Yatra Online
IPO Size: Rs. 775 cr
- Rs. 602 cr fresh issue: Rs.392 for customer retention and organic growth and Rs. 150 cr for inorganic opportunities
- Rs. 173 cr offer for sale (OFS) by the promoter (98.6% to drop to 64.5%) and investor Pandara Trust completely exiting its 0.4% holding at 22% loss.
Price band: Rs. 135-142 per share
- 75% reserved for institutional investors, 10% for retail, as loss in FY21 and FY22
M cap: Rs. 2,228 cr, implying 35% dilution
IPO Date: Fri 15th Sep to Wed 20th Sep 2023, Listing Fri 29th Sep 2023
Grey Market Premium (GMP): We are strongly against ‘grey market premium’ as it is an unofficial figure, against SEBI guidelines.
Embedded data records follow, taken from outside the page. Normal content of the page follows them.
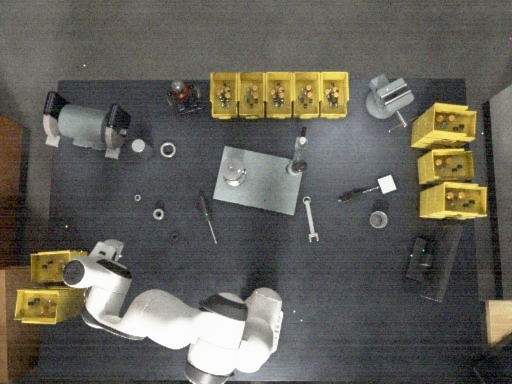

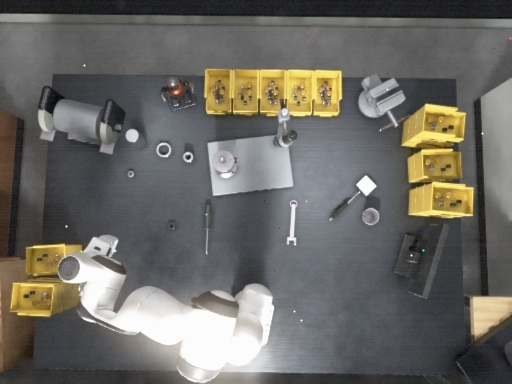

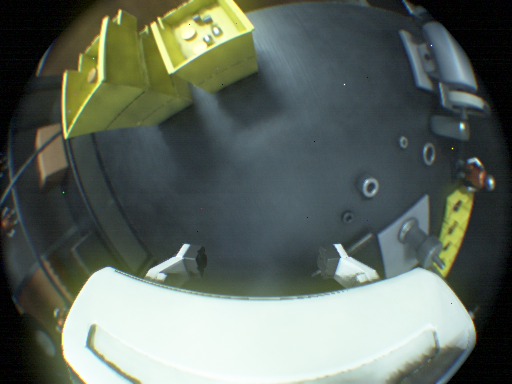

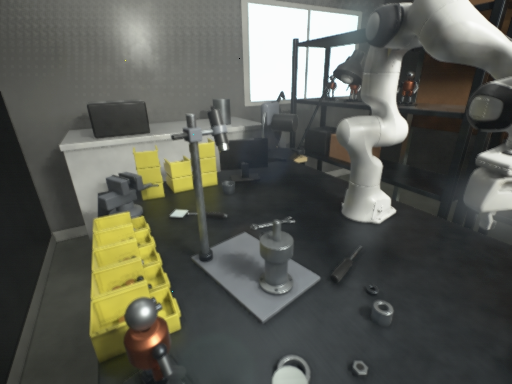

India’s 3rd Largest Online Travel Company
Yatra Online is India’s largest corporate travel service provider, yet enjoys just 5% market share with FY23 topline of only Rs. 380 cr. Even on this topline, PBT was just at Rs. 12 cr, implying highly competitive nature of the travel industry. Company has raised over Rs. 1,500 cr capital in past 17 years. Yet it is hardly making profits even before covid. Loss before tax stood at Rs. 205 cr in FY19, Rs. 14 cr in FY20, Rs. 67 cr in FY21, Rs. 26 cr in FY22. The marginal profit of FY23 can be hence attributed to sharp demand revival due to ‘revenge travel’ post covid. Company also faces extremely high attrition level of almost 60%, which is rather scary.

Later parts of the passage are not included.